His smile broadened and he nodded. “Don’t worry,” he said. “I will.”
His grandmother nodded and padded off into the house.
“What did she say?” Ally wanted to know.
“She said I shouldn’t forget to kiss you.”
Ally’s breath caught in her throat, knowing that PJ’s lips were a scant inch from her ear. But even as she held her breath, he made no move to kiss her.
Instead he eased back away from her and stood up, then held out a hand and hauled her to her feet. “Time to go up,” he said.
“Yes. It is late. Nearly midnight.” She felt stiff from having sat there so long, yet she was reluctant to leave. Lukas was still softly playing his guitar. And Connie, apparently oblivious to any machinations that would have directed her toward PJ, seemed enthralled with sitting at Lukas’s feet and listening to his music. Elias and Tallie had come back out and were sitting on the other side of the fire, their arms around each other as they stared into the magic of the fire.
Ally understood. She didn’t want to leave the magic, either.
But she could do exactly what she’d always done as a child after she’d read one of those books that made her dream impossible dreams.

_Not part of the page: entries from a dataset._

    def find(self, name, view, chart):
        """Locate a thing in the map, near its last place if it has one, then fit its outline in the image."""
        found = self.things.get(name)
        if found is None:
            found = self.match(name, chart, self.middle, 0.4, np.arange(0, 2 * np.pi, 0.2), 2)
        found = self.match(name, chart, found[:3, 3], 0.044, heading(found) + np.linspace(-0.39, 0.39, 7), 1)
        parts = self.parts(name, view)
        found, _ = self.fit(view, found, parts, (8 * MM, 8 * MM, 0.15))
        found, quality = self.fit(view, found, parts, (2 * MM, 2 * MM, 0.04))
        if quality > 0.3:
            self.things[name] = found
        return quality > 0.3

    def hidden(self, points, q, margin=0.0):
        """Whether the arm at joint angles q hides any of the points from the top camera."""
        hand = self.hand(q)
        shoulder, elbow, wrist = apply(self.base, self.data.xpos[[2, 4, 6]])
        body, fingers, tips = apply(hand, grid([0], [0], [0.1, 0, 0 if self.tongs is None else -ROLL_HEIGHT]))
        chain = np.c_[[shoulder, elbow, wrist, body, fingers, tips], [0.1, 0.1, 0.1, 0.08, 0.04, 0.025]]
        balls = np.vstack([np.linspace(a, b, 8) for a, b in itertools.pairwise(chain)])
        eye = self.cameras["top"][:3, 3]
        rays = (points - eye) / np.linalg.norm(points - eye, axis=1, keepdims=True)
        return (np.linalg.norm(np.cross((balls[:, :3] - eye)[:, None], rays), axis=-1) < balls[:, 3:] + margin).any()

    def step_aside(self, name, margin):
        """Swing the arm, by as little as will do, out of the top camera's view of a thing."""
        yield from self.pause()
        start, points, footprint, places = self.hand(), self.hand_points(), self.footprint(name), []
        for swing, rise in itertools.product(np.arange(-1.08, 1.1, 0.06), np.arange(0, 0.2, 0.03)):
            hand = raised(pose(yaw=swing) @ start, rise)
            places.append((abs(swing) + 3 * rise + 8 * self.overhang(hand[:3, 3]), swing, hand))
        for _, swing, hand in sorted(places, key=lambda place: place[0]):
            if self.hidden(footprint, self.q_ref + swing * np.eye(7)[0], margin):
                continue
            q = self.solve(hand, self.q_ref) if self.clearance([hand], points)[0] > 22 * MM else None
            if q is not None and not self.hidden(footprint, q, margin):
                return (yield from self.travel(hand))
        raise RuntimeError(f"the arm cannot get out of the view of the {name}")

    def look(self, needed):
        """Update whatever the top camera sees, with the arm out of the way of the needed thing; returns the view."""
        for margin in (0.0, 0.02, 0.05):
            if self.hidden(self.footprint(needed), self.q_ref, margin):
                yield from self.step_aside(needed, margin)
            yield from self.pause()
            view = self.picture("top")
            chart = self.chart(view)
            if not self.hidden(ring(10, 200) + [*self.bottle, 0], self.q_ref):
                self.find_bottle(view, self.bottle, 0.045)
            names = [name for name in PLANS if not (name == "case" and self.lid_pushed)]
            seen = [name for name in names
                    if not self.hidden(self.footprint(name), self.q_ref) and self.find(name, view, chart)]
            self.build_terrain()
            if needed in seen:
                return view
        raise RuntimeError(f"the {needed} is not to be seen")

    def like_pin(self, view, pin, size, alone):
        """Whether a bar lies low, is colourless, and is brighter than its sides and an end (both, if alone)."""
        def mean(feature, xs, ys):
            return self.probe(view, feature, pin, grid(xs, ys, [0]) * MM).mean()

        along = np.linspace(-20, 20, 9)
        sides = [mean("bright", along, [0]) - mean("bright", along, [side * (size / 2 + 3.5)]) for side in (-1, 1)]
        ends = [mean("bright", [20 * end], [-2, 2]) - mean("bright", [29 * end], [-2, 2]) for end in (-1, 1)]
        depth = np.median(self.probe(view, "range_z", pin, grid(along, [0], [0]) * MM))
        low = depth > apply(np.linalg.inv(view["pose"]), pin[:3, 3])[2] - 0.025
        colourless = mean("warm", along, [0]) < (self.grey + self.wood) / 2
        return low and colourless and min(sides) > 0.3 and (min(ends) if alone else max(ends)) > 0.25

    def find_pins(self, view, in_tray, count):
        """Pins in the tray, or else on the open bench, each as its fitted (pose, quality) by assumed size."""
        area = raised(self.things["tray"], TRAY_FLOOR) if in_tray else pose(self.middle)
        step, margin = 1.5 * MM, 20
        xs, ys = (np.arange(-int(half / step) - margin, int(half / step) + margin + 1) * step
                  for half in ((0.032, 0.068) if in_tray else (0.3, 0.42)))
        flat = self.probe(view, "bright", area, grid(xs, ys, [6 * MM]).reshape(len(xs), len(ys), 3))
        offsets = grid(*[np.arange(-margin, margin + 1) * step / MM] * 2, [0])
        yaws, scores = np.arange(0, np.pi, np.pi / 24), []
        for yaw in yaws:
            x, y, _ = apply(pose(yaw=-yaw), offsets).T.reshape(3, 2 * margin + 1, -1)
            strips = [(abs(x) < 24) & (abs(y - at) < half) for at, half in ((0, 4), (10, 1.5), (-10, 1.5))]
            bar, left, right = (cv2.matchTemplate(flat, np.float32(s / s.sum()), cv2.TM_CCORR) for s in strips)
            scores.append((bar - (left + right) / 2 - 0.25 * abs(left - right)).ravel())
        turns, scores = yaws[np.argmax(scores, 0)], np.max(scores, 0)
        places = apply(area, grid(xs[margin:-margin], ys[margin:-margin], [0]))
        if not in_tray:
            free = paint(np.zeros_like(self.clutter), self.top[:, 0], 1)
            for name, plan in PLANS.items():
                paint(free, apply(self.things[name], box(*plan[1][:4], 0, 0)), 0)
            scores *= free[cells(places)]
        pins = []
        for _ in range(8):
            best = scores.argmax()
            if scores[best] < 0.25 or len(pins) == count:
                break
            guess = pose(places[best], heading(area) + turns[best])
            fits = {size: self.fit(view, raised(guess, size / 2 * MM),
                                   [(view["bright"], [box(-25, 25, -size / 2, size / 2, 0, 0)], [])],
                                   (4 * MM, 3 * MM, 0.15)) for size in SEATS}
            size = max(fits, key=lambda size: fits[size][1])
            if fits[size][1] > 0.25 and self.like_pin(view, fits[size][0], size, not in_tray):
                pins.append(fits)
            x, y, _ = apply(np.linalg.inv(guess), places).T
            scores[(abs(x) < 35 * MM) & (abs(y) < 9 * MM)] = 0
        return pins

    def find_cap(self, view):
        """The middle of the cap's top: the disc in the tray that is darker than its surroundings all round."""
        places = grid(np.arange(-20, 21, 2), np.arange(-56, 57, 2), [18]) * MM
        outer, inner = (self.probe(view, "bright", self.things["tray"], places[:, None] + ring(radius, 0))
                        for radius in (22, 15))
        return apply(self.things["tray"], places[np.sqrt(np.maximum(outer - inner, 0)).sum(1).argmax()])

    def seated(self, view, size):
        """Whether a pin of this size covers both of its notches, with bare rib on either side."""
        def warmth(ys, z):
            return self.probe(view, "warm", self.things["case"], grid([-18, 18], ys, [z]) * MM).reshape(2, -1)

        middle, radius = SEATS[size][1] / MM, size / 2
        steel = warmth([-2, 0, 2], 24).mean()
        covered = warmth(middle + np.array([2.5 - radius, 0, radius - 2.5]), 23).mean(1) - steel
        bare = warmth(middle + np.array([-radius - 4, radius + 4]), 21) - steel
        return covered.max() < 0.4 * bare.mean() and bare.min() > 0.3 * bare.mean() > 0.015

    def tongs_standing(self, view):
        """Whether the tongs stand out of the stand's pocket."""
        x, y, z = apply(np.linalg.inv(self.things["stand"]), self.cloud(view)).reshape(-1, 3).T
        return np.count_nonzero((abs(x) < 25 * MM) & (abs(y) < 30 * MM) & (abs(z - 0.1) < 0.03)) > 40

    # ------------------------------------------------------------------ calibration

She could take her dreams to bed with her.
But first, she reminded herself as she followed PJ up the stairs so he could show her to her room, she should call Jon.
She hadn’t called him all day. But it wasn’t too late. With the time difference, he would probably just be getting home from the hospital. Maybe she could communicate a little of what she’d felt today to him—this feeling of family belonging, joy, connection. Maybe he would understand.